6 responses to “St. Louis stadium lawsuit can’t keep a judge

  1. No they don’t.
    Taxpayers shouldn’t pay for this. It should be paid for by the free market (i.e. investors, the owner, the NFL, and fans in the form of PSLs).

    >>The powers-that-be in St. Louis need to secure a final order overturning the ordinance in order to clear the way for a stadium proposal that would be deemed sufficiently strong by the NFL to persuade enough owners to prevent Stan Kroenke from moving the Rams to L.A.

  2. The crooked politicians in Missouri want the least-experienced possible judge, because otherwise it would be an open-and-shut case.

    The City ordinance, adopted by the voters, states that no tax dollars can be spent on a sports facility until the voters approve it in a referendum.

    The crooked politicians and their cronies on the Edward Jones Dome Board want the court to rule that this requirement does not apply to them because … um… they don’t have time and might lose.

    Anybody who is sick of the way politicians funnel tax dollars to private billionaires like the NFL owners should be rooting — hard — for the St. Louis plan to fail.
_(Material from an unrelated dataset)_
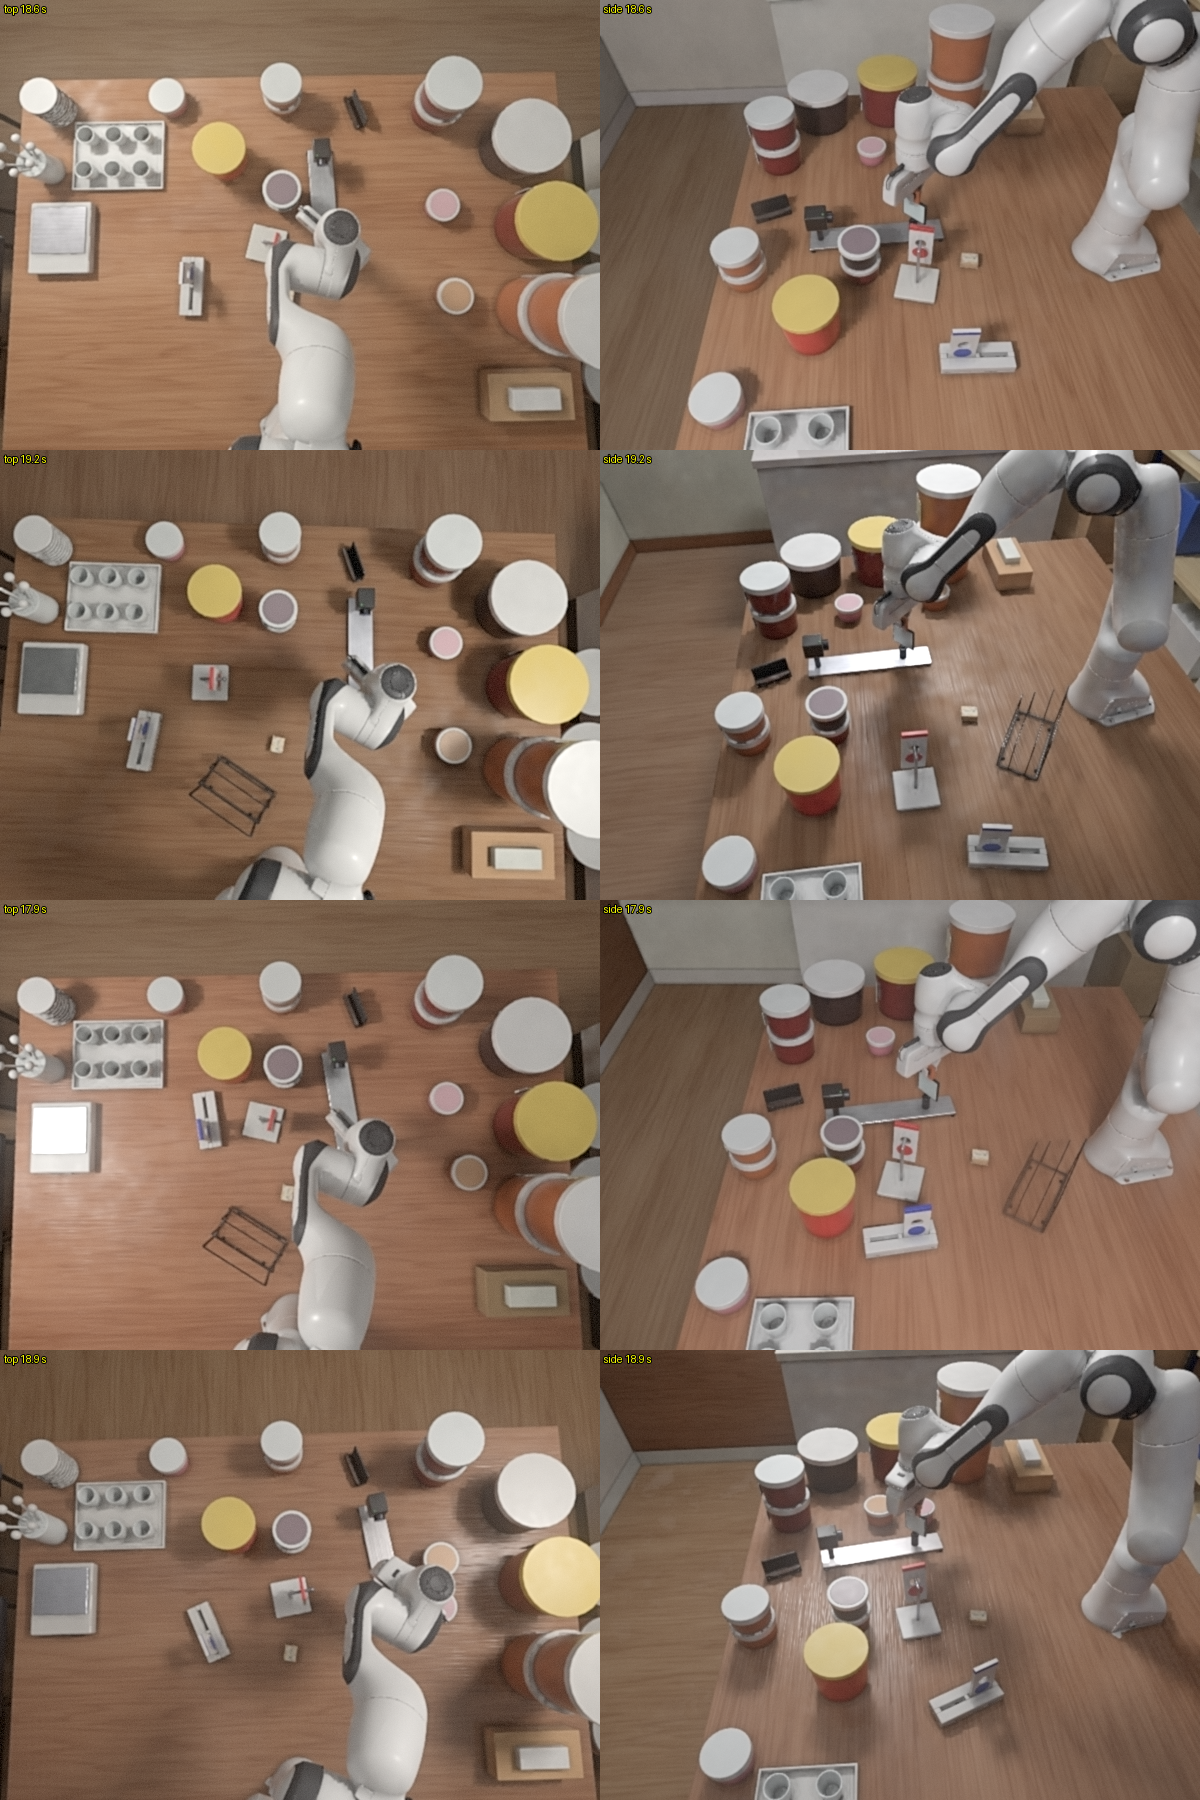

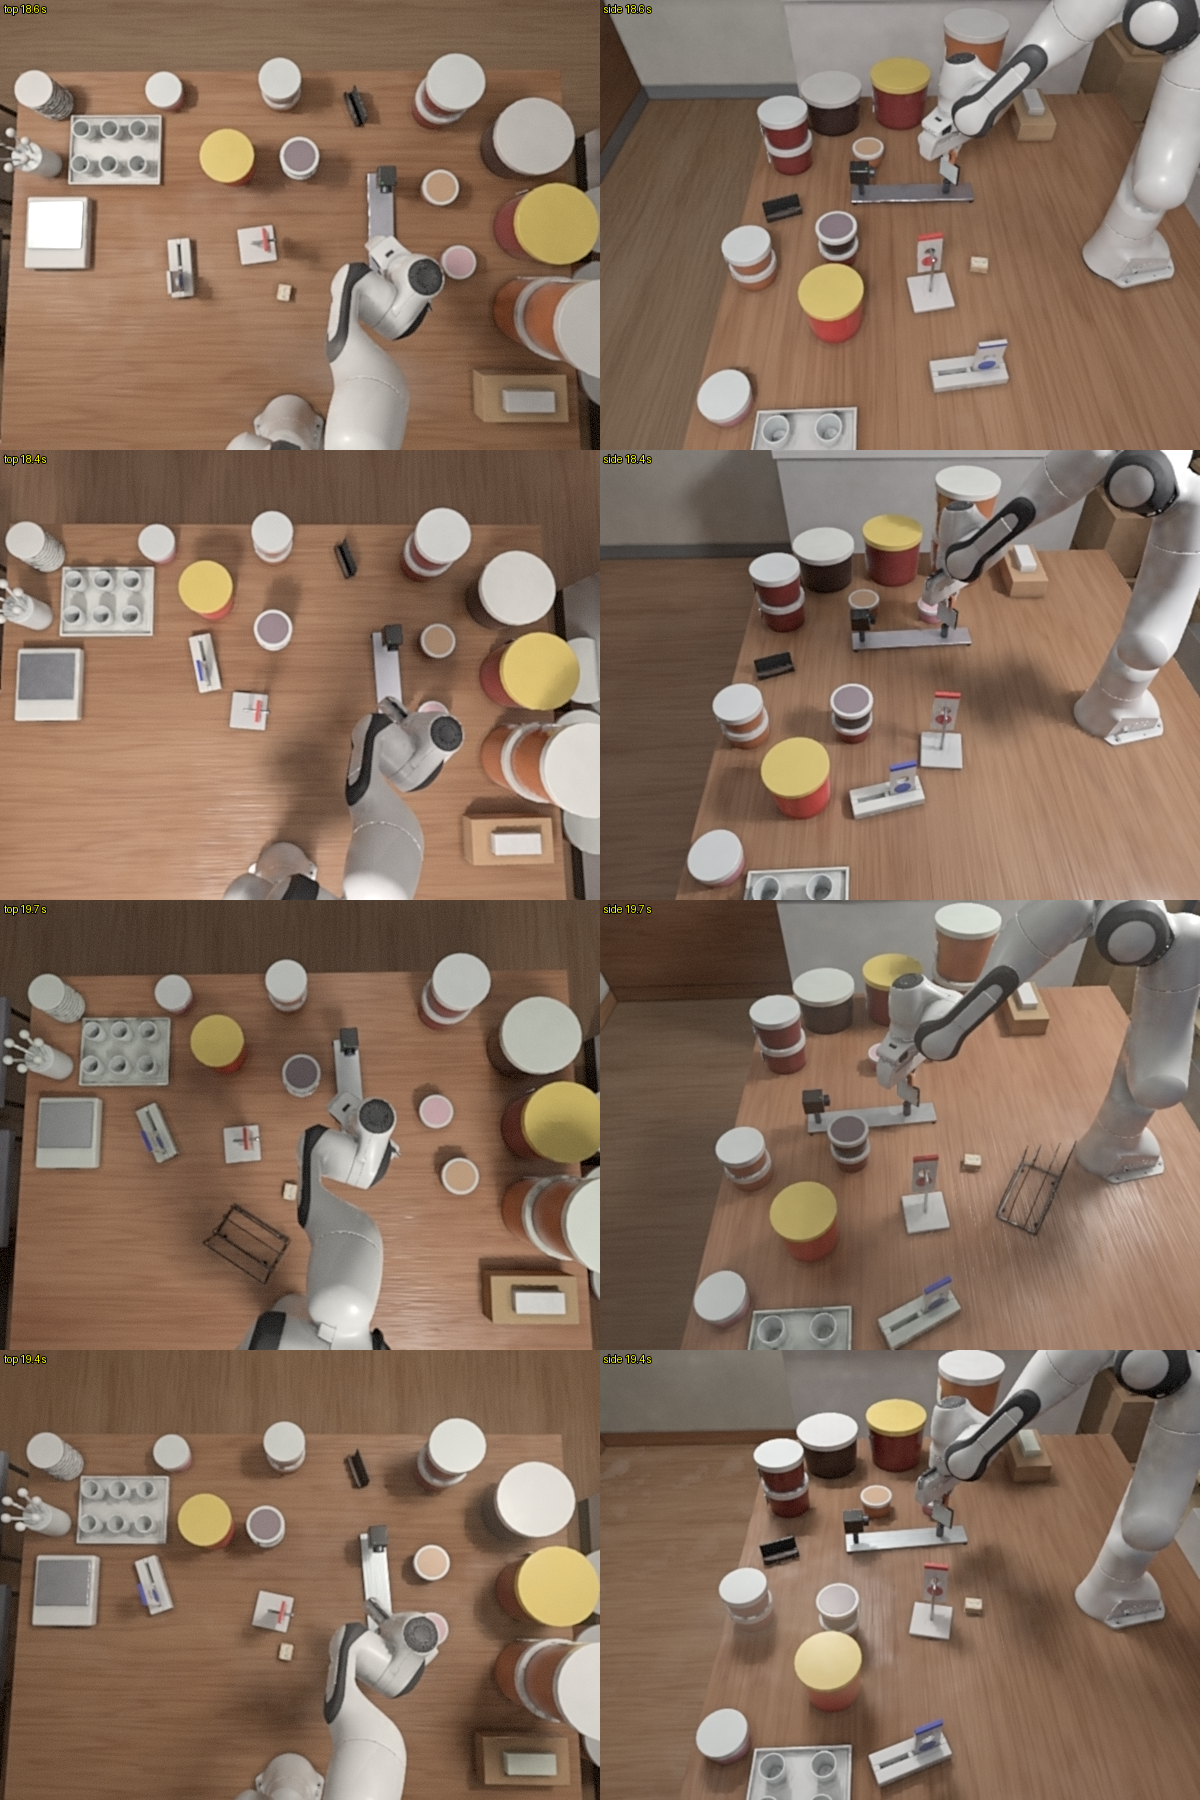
  3. Green Bay in the 90’s and Kansas City more recently put stadium renovations on the ballot and won the vote. Why be afraid of your own fans?

    Being afraid of a public vote shows how weak and crooked they are.

    The vikings did that by having the state legislature pass a law that the local ordinance requiring a vote did not apply. Talk about trampling of people’s rights by big abusive government.

    If teams are not liked and afraid of the voters then they certainly are not good corporate citizens and should have done more to improve their public image.